Op de toppen van de bergen worden signaallichten verlicht, de mensen van Uri bewapenen zich en haasten zich om het Igo Uri-fort in Altdorf te vernietigen - een symbool van de macht van de Oostenrijkse landmacht. Walter Fürst en Melchtal verschijnen op straat, die zegt dat Ulrich Rudenz 's nachts met een plotselinge aanval het kasteel van Sargen veroverde. Hij, met zijn detachement, zoals gepland, begaf zich naar Rosberg, nam hem gevangen en stak het in brand. Het bleek dat Berta von Brunek in een van de kamers van het kasteel is. Rudenz, die op tijd arriveerde, wierp zich in het vuur en zodra hij zijn bruid het kasteel uit droeg, stortten de dakspanten in. Melchtal zelf haalde zijn mishandelaar Landenberg in, wiens mensen zijn vader verblindden, hij wilde hem vermoorden, maar zijn vader smeekte om de misdadiger vrij te laten. Nu is hij al ver van hier.
Mensen vieren de overwinning, een hoed op een paal wordt een symbool van vrijheid. Er verschijnt een boodschapper met een brief van de weduwe van keizer Albrecht, Elizabeth. De keizer werd gedood, zijn moordenaars wisten te ontsnappen. Elizabeth vraagt om criminelen uit te leveren, waarvan de belangrijkste de neef van de keizer is, de Zwabische hertog John. Maar niemand weet waar hij is.
In huis vraagt Tella om een dolende monnik. De monnik herkent de schutter in Tell die de keizerlijke landkluis heeft gedood en werpt zijn soutane af. Hij is de neef van de keizer, hij heeft keizer Albrecht vermoord. Maar in tegenstelling tot Johns verwachtingen, is William bereid hem uit zijn huis te verdrijven, omdat de 'huurmoord' op de troon niet kan worden vergeleken met de 'zelfverdediging van zijn vader'. Maar goede Tell is niet in staat om een ontroostbaar persoon weg te duwen, en daarom wijst hij, als antwoord op al Johns verzoeken om hulp, de weg door de bergen naar Italië, aan de paus, die alleen de crimineel kan helpen een manier te vinden om te troosten.

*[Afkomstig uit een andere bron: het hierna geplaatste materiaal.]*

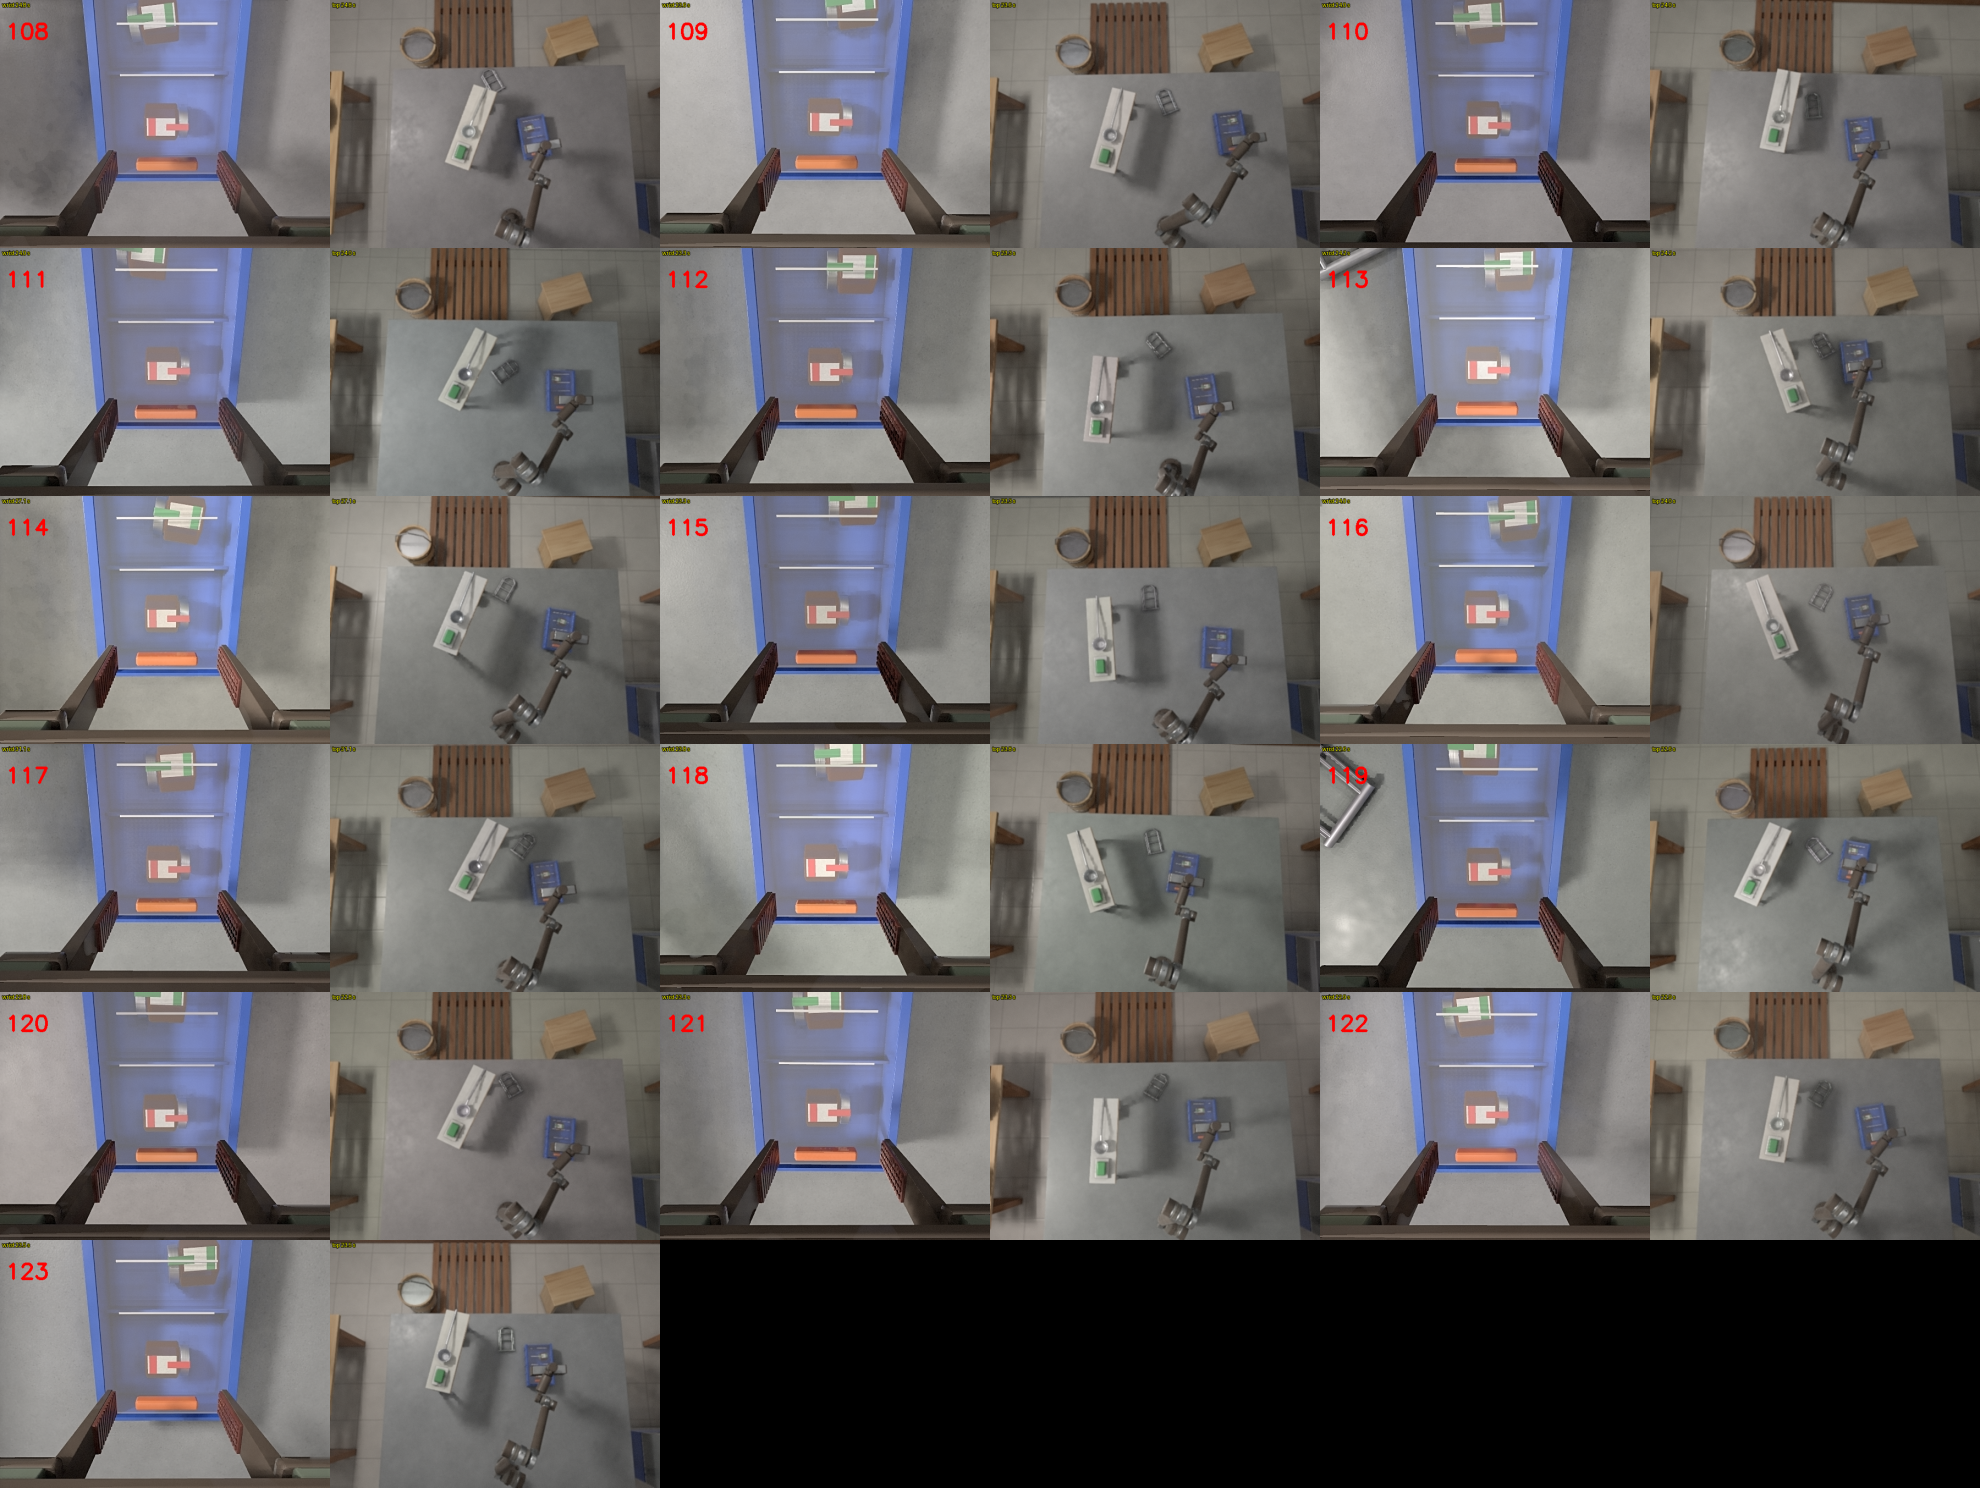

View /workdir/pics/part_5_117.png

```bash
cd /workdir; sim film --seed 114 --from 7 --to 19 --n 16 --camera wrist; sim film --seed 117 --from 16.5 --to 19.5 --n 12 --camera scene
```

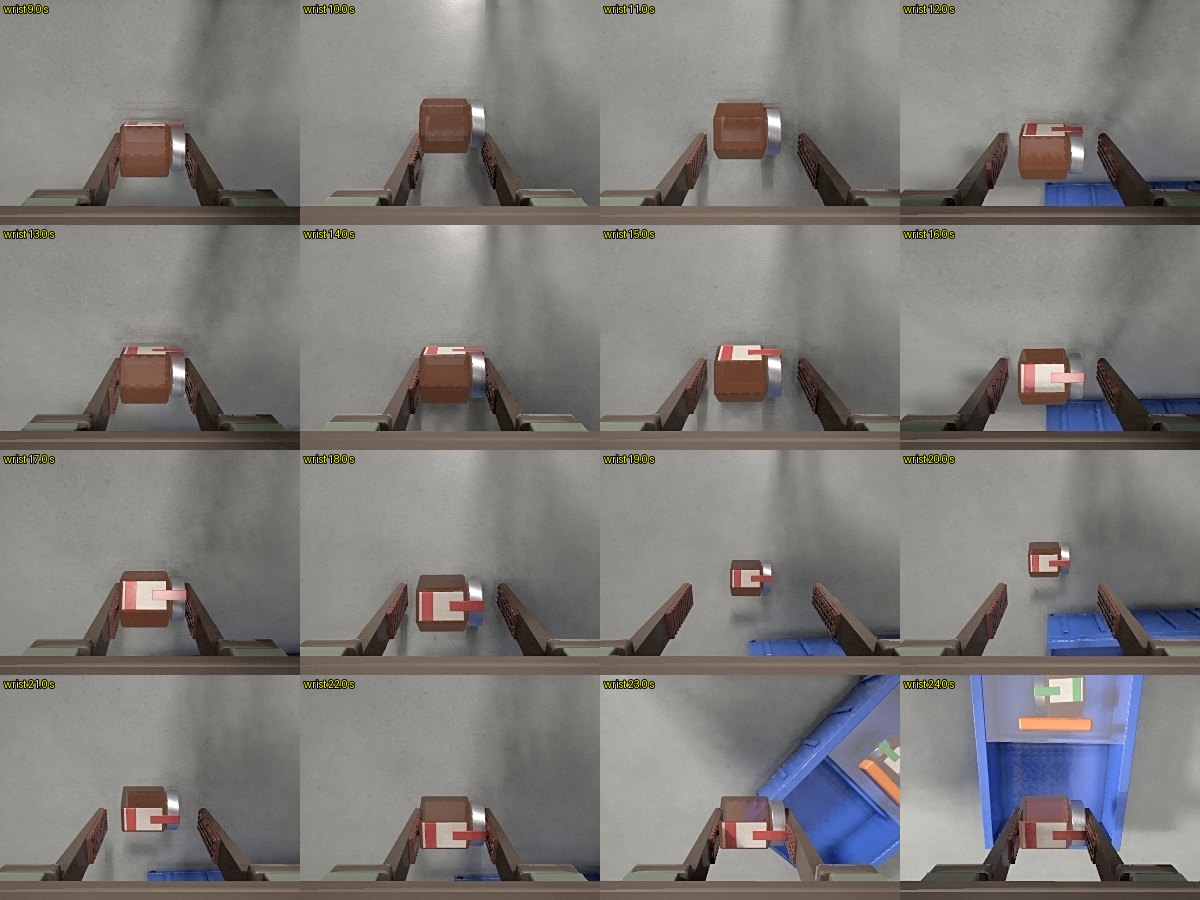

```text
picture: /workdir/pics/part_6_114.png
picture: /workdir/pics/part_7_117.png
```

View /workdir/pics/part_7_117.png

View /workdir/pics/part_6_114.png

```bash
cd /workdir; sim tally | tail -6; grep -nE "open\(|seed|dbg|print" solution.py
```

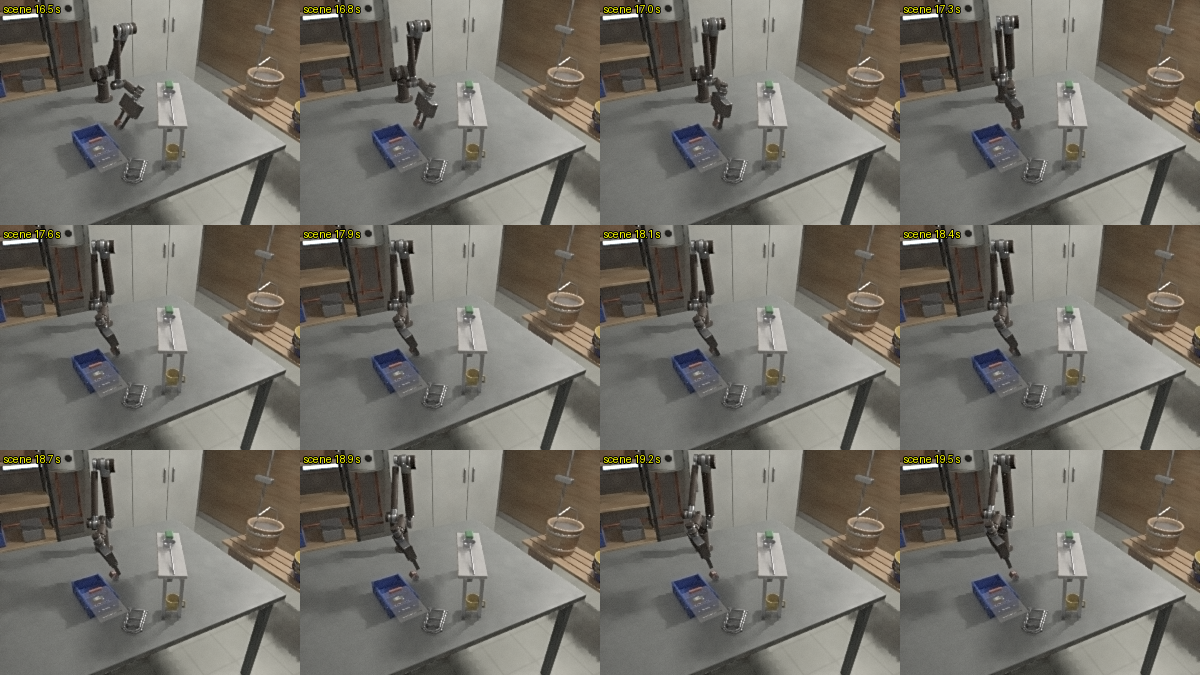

Het stuk eindigt met een feestdag. De dorpelingen van de drie kantons verheugen zich in vrijheid en bedanken Tell voor het wegdoen van de landvlucht. Berta kondigt Rudenza aan dat hij met hem wil trouwen, terwijl hij ter gelegenheid van de universele feestdag vrijheid geeft aan al zijn lijfeigenen.